The next day, at Ladle, the SCC team decided to go looking for the couple, to make sure they got care. Thankfully, the couple was still in front of the trolley tracks near the bathroom. It took three people to push-pull the shopping cart, and another two people to push the wheelchair up the street to the FPC. Along the way, Aaron Spaulding, another member of the team and a retired U.S. Navy medic, recognized a regular Ladle patron inching his way towards the Sunday meal, and offered to push the man’s wheelchair. A small caravan of wheels and people was now slowly making its way towards the church. In the wound care room, while the rest of the team assessed the woman’s foot issue, Aaron entertained her by playing her favorite 80s music on his phone and comparing his top choices of Mixed Martial Arts fighters with hers: the art of medicine.

“The outreach is vital care and kindness, meeting people where they are. But being able to care for people at Ladle, where they have tables and more equipment, is like triage,” Mona said. Since the Ladle Fellowship is feeding between 300-350 people, if they can medically treat 10 percent of those guests, she said, it makes a difference. And in the process, “when we’re treating their feet, we’re also treating the heart,” she added, meaning showing them kindness.

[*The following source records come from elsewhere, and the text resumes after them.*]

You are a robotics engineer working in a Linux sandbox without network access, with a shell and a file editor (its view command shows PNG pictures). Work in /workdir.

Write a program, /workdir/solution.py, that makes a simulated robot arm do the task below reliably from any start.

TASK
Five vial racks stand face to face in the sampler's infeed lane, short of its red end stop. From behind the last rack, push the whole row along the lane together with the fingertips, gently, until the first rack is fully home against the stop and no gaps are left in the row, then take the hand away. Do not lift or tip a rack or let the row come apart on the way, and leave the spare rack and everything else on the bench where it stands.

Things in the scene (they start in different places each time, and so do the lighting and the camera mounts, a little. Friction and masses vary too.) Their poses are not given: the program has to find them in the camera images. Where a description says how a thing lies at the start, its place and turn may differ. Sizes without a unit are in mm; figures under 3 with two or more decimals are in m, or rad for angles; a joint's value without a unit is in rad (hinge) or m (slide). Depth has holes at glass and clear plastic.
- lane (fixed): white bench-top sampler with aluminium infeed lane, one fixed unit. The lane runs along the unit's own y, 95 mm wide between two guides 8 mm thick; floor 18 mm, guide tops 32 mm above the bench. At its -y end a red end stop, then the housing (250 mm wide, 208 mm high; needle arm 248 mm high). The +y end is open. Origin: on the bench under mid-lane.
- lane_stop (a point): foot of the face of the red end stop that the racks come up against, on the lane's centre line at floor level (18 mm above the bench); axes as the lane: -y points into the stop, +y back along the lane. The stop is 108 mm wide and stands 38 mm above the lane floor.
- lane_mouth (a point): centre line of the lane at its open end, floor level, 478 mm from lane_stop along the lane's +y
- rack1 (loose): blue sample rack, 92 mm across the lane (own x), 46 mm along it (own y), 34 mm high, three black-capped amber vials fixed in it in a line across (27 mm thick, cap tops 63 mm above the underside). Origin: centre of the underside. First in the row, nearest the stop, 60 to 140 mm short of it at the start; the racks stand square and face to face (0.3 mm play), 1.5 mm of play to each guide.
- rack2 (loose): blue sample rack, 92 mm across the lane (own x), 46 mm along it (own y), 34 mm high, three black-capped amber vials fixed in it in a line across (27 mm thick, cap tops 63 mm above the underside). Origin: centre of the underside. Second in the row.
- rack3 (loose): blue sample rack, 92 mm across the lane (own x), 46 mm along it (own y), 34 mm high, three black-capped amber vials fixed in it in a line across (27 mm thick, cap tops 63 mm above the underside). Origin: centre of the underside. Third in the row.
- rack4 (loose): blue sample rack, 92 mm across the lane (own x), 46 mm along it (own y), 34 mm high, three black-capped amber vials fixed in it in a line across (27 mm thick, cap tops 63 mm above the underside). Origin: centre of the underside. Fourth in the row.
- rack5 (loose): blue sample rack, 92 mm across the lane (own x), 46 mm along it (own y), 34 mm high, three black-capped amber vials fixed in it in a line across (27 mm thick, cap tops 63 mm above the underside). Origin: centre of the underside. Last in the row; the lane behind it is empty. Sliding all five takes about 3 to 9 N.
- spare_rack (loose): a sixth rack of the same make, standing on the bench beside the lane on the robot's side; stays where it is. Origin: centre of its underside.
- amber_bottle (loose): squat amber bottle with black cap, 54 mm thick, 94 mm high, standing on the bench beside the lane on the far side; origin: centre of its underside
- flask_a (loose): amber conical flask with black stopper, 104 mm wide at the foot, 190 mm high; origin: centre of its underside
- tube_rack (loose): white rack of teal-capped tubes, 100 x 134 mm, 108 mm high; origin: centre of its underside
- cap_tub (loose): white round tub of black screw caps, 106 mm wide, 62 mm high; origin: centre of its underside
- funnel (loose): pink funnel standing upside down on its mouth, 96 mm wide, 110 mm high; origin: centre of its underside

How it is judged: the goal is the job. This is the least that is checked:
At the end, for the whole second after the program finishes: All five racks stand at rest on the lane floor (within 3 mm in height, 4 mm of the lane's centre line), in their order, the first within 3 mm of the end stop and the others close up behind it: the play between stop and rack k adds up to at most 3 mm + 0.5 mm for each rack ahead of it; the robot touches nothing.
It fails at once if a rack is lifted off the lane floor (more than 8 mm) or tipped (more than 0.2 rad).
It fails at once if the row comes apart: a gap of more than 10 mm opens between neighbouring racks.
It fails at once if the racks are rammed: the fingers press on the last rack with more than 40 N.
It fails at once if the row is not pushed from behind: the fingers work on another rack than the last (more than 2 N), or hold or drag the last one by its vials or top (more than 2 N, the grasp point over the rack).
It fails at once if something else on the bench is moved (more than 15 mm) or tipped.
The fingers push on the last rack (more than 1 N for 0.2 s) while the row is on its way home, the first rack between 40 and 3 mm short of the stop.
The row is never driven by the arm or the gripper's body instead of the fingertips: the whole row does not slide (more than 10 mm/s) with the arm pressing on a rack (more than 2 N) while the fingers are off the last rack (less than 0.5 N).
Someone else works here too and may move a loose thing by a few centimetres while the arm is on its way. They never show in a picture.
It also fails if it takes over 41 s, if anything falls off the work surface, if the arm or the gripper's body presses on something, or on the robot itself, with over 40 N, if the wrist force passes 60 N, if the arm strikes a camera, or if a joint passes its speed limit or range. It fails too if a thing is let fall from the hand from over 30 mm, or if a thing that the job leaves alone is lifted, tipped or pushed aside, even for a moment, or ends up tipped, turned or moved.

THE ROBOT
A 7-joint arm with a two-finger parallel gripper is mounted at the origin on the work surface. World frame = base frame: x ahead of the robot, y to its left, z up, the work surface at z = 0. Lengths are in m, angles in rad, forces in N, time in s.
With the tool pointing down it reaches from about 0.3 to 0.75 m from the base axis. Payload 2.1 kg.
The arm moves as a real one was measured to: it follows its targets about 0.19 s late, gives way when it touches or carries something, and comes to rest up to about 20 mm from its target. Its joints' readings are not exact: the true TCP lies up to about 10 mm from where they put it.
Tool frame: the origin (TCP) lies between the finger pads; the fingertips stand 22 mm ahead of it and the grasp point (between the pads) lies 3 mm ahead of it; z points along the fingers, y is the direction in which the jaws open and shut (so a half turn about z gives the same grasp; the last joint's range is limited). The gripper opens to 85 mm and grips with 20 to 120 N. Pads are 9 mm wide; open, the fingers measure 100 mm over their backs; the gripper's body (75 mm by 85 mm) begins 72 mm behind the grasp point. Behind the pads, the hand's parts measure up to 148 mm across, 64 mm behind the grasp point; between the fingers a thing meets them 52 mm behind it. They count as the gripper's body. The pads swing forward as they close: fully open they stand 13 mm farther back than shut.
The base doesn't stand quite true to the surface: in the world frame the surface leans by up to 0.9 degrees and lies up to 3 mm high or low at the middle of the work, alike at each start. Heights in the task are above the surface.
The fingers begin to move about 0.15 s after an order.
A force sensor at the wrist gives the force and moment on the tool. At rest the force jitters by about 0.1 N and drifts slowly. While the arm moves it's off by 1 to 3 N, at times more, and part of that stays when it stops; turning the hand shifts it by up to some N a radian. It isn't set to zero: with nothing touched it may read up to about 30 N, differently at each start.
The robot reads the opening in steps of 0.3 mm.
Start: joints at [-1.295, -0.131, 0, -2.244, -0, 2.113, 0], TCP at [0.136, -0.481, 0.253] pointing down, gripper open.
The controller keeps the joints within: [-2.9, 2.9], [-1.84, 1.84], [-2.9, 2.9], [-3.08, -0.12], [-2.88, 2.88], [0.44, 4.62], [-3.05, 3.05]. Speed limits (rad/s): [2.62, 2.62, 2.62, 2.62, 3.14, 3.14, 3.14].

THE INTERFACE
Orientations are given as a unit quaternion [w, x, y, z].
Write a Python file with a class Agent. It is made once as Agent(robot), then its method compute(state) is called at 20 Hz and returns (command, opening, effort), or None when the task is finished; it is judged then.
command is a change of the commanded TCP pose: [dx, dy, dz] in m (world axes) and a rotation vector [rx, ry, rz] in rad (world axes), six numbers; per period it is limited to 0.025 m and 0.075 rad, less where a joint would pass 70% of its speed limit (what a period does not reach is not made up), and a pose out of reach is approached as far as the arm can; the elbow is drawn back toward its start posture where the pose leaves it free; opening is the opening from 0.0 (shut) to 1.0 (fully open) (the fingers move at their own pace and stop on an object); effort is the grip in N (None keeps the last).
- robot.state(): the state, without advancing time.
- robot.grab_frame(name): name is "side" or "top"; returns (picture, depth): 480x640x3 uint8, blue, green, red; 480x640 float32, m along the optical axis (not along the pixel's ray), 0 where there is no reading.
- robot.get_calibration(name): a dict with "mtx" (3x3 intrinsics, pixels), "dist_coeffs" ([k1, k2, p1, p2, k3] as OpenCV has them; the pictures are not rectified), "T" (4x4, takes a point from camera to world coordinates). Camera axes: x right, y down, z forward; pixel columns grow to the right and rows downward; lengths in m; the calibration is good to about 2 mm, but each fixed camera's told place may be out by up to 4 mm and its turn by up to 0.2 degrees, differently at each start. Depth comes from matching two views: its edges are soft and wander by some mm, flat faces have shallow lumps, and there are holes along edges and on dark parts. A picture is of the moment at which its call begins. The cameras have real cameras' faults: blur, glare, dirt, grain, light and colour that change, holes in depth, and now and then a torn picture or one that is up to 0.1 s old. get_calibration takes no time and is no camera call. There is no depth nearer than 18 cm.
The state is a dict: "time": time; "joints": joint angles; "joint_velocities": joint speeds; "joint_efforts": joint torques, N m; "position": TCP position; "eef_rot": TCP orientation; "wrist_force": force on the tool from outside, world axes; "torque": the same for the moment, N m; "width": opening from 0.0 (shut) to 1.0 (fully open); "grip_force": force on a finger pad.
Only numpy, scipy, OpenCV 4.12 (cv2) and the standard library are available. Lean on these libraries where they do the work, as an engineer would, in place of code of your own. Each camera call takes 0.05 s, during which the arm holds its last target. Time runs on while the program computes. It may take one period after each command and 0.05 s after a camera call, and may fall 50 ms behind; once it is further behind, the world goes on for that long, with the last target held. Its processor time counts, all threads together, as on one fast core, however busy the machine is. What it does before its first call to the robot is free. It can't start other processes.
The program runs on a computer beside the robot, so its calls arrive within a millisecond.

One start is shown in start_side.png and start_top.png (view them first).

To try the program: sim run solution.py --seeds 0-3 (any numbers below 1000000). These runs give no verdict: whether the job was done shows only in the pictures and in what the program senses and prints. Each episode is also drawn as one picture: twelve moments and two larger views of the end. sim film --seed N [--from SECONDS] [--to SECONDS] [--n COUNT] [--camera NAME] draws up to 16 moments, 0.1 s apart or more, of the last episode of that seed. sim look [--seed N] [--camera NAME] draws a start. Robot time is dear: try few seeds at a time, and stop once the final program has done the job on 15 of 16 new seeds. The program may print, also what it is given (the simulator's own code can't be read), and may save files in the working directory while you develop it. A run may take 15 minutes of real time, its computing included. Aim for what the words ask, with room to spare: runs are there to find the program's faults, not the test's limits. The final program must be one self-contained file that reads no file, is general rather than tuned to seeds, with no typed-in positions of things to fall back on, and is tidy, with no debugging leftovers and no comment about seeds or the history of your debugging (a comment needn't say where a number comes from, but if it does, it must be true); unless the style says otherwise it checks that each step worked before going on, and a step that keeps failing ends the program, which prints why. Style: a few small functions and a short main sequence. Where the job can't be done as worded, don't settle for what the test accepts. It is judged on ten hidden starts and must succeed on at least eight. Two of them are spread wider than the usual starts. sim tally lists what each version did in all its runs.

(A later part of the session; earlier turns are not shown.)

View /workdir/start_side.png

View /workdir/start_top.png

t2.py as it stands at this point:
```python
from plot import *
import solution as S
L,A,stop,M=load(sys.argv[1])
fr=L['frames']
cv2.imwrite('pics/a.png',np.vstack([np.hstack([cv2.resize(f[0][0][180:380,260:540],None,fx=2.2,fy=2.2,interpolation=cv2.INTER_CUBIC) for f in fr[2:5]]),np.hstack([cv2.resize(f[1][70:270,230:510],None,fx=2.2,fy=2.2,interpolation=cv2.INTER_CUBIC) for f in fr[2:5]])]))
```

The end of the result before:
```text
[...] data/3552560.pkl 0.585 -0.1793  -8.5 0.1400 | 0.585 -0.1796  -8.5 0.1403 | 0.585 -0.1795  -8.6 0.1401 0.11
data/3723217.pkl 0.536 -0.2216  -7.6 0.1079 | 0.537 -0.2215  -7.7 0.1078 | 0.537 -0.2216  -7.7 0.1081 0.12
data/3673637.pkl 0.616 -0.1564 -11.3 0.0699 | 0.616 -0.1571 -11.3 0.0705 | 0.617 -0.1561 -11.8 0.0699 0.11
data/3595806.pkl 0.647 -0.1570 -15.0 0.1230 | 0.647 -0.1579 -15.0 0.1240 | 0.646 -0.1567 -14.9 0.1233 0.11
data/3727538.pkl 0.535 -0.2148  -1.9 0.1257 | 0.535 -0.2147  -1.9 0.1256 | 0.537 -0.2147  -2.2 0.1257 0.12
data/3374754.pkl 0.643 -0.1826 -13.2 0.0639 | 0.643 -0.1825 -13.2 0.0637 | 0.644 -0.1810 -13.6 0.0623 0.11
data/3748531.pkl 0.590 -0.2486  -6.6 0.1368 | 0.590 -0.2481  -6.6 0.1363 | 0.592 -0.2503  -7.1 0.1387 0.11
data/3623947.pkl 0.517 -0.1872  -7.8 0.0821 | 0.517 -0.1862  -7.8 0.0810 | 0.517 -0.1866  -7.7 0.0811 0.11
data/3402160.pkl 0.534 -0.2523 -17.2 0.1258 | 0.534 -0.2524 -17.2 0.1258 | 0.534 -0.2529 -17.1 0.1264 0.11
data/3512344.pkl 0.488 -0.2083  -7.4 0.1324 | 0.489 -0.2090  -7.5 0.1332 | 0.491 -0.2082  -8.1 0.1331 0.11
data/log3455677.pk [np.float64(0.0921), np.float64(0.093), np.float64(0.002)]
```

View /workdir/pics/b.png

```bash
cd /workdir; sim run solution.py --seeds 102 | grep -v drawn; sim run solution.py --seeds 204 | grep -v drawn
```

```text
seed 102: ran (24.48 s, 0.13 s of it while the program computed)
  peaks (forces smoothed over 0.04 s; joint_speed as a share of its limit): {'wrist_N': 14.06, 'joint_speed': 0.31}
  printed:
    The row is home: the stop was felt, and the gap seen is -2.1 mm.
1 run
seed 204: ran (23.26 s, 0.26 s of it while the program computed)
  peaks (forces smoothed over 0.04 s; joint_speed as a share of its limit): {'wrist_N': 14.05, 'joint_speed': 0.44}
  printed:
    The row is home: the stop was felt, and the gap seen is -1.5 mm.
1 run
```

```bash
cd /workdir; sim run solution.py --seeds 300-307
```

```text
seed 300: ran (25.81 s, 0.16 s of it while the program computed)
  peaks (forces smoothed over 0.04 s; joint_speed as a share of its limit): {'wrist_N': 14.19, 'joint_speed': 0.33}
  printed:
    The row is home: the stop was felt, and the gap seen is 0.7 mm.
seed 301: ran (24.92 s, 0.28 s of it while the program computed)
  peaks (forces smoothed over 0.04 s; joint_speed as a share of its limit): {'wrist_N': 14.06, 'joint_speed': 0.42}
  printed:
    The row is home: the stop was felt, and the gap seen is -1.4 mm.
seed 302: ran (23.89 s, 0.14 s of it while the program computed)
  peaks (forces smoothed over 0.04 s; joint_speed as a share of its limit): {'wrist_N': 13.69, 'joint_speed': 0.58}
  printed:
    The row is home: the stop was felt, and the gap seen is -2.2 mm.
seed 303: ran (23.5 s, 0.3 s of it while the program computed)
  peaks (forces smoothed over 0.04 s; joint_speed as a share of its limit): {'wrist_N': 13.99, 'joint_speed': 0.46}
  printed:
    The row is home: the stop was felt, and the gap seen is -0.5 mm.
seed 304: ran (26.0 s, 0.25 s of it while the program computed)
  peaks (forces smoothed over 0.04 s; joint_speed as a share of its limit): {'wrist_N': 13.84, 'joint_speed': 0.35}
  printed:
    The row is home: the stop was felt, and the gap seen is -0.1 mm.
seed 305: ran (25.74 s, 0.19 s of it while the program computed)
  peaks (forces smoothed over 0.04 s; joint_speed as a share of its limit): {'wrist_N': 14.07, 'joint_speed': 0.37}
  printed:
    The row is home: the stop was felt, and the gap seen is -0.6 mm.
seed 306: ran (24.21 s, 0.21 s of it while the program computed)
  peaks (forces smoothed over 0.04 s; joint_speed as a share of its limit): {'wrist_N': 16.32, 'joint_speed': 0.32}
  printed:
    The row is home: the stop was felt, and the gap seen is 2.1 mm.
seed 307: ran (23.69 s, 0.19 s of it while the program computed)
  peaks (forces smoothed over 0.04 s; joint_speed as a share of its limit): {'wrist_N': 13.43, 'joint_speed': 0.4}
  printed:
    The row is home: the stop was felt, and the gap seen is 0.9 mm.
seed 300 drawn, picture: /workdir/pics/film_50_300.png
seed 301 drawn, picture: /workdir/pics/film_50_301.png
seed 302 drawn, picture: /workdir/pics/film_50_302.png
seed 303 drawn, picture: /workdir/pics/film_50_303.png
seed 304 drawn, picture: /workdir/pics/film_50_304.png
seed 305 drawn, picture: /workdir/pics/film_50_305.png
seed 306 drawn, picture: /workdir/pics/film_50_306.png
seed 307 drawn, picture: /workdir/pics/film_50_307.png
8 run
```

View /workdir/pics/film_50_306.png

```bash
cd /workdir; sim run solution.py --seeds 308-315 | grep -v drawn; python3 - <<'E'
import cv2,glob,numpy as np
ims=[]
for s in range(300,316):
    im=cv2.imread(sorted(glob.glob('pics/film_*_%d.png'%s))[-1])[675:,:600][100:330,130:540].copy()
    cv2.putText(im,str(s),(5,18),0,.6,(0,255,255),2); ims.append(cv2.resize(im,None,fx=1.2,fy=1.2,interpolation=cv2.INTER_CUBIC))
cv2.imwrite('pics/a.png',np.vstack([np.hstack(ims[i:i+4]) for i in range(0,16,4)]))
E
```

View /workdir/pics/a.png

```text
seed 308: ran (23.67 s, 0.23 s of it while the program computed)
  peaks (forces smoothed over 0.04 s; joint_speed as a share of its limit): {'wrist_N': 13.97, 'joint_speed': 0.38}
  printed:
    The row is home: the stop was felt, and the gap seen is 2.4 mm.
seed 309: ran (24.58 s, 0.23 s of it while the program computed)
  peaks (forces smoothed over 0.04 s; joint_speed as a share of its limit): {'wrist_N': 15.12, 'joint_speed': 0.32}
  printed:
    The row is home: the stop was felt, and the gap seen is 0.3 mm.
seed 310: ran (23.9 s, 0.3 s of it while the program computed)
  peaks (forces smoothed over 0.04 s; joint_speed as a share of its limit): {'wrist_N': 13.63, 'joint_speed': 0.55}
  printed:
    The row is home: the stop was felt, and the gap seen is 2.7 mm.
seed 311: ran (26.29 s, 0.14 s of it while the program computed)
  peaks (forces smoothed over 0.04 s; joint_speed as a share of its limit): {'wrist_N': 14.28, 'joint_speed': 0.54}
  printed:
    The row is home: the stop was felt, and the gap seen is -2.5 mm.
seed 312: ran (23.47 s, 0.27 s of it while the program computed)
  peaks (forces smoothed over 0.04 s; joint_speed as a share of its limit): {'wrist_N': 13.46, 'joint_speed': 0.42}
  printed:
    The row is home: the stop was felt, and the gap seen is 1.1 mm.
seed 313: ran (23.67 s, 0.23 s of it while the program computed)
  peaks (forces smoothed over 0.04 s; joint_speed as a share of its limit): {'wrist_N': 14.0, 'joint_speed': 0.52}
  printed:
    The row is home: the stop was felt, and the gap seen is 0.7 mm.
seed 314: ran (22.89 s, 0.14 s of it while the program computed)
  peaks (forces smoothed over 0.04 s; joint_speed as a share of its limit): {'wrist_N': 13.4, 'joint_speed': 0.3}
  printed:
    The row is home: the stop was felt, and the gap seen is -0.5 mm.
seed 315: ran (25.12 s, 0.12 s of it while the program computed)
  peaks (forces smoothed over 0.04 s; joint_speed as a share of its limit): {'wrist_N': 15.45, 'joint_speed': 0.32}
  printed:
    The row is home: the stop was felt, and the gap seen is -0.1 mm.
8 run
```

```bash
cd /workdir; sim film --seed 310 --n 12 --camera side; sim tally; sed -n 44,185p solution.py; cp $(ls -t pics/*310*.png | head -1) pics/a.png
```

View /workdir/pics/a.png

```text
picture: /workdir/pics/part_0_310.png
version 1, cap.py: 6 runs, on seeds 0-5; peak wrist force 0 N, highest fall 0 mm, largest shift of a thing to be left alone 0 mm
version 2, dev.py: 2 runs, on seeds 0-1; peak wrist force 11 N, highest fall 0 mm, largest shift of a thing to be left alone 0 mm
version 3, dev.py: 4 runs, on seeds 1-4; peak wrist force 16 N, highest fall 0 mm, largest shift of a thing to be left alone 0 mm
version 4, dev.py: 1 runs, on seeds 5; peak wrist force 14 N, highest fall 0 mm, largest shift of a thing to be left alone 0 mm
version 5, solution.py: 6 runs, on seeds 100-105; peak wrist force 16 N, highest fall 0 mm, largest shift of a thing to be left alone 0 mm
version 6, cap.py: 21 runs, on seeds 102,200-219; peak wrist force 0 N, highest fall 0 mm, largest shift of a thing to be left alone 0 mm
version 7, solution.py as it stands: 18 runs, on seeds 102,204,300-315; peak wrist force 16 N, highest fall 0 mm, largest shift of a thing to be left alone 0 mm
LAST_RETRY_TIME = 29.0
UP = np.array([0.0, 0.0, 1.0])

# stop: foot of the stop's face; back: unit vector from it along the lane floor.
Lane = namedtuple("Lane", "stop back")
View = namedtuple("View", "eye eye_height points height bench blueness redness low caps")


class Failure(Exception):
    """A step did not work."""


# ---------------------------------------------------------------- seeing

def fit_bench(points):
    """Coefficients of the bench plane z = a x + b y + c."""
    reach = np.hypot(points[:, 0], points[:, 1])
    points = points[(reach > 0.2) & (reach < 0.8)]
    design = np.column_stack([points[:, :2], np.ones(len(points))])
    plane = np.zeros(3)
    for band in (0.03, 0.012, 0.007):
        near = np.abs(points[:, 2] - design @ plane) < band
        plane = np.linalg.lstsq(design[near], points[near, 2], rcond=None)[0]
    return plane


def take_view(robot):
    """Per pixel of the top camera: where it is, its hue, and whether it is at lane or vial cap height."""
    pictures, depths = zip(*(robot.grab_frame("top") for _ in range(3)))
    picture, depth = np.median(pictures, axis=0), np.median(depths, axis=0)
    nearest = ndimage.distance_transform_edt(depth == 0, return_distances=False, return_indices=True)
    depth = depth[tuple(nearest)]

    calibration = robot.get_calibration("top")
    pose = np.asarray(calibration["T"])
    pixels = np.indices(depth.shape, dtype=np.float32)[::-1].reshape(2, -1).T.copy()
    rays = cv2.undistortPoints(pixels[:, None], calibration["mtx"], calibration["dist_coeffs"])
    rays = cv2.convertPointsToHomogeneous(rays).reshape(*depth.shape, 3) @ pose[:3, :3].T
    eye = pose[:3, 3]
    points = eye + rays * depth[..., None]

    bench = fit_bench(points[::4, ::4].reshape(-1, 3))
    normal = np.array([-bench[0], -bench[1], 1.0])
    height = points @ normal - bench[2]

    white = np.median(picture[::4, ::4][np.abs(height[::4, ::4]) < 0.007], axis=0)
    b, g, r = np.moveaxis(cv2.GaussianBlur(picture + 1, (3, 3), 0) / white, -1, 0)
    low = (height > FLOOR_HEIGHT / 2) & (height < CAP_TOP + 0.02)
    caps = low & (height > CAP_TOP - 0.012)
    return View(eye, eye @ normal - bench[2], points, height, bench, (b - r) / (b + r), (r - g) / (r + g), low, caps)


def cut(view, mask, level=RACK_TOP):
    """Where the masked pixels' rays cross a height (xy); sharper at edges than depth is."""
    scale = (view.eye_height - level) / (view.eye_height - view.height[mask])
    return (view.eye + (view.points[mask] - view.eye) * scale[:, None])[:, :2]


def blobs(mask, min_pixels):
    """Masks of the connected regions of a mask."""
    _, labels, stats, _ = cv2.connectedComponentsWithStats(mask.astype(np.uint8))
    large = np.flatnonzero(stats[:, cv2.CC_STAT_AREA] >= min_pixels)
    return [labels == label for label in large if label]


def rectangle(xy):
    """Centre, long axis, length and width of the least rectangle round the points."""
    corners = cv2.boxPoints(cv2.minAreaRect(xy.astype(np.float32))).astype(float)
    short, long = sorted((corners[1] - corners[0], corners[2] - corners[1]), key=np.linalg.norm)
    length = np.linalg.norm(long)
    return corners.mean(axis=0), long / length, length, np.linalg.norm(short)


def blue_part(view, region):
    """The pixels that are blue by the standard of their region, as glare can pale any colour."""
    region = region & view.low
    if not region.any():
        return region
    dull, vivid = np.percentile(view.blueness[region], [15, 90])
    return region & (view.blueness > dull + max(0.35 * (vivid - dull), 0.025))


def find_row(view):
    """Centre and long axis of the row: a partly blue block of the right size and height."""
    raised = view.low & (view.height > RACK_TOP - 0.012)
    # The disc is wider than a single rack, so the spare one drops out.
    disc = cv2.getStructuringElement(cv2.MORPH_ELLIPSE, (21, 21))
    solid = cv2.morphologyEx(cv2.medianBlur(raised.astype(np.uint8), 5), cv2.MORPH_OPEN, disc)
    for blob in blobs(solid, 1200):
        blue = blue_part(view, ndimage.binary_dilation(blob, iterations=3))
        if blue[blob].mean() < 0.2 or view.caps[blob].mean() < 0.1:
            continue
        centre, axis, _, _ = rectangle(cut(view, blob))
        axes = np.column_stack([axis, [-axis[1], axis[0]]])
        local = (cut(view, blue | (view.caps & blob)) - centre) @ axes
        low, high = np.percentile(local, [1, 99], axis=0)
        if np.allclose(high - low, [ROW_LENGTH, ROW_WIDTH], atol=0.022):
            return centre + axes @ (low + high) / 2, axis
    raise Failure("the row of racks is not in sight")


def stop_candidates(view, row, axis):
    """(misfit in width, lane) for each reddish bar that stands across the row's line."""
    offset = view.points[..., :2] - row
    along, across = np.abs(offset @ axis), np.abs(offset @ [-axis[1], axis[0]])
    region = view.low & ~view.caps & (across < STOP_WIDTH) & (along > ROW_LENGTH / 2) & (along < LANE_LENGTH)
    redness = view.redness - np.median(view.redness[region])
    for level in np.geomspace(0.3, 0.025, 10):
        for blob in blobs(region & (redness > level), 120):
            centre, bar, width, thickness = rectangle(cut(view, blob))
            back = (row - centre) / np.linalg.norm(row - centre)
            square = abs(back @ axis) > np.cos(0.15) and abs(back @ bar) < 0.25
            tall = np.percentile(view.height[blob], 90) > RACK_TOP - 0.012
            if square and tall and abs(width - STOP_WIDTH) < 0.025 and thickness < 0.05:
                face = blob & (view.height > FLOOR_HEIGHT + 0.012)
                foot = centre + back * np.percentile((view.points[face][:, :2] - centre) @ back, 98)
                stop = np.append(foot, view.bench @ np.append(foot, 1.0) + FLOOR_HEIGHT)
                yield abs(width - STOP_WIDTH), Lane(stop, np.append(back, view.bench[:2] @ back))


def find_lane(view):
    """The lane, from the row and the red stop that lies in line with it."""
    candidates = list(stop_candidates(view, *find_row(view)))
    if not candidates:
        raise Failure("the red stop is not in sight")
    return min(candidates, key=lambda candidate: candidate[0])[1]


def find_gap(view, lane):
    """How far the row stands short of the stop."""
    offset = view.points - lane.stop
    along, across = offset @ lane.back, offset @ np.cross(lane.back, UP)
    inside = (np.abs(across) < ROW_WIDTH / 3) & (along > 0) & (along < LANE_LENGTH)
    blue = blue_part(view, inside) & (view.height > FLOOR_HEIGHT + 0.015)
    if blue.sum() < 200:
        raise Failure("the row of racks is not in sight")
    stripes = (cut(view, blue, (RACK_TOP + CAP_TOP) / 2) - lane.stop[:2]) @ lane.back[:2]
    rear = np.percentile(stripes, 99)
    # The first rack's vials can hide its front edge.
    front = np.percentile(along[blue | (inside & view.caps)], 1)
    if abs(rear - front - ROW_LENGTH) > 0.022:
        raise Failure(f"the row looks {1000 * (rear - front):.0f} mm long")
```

“Mona has figured out how to care for people with limited resources,” said Alice Kolodji, an SCC volunteer and primary care doctor with Kaiser. Alice has a background in creating mobile clinics and working in the field with clients in demanding environments like the NASSCO shipyards. There is tremendous value in seeing how people live, in order to better understand their health conditions, she said. At SCC, she has recently been seeing a lot of staff infections, venus and arterial wounds, and problems associated with poor circulation. Some problems are simple to care for, but she is also seeing more 30 year-olds with swollen legs and poor circulation - a side effect of fentanyl misuse, and something normally associated with elderly people suffering from diabetes and heart failure. Her ideal would be to have some form of partnership with local clinics in order to provide a bridge of care. When clients go to the emergency room for treatment, she said, “they are so bad about communicating why they need to be seen” that the hospital staff will often discharge them without treating them.

Currently, SCC operates on a budget of approximately $1,000 a month. All of that money goes to supplies, Kaleb said. He gave the example of a box of surgical gloves, which has 300 gloves per box, and costs $30. “We can easily go through five boxes in two weeks with wound care, foot care, different providers, etc. Other big expenses are ointments, NIX, a specialized shampoos for lice, is $20 a bottle, tylenol, med honey, and gauze.” The team makes it work - it’s a loaves and fishes thing. At the close of the most recent Saturday street outreach, as volunteers were putting away the red backpacks and carts, I asked Mona what makes SCC special. “Having the trust of people is key,” she said. “With Ladle, there’s an established system we can operate from, and that people can count on.”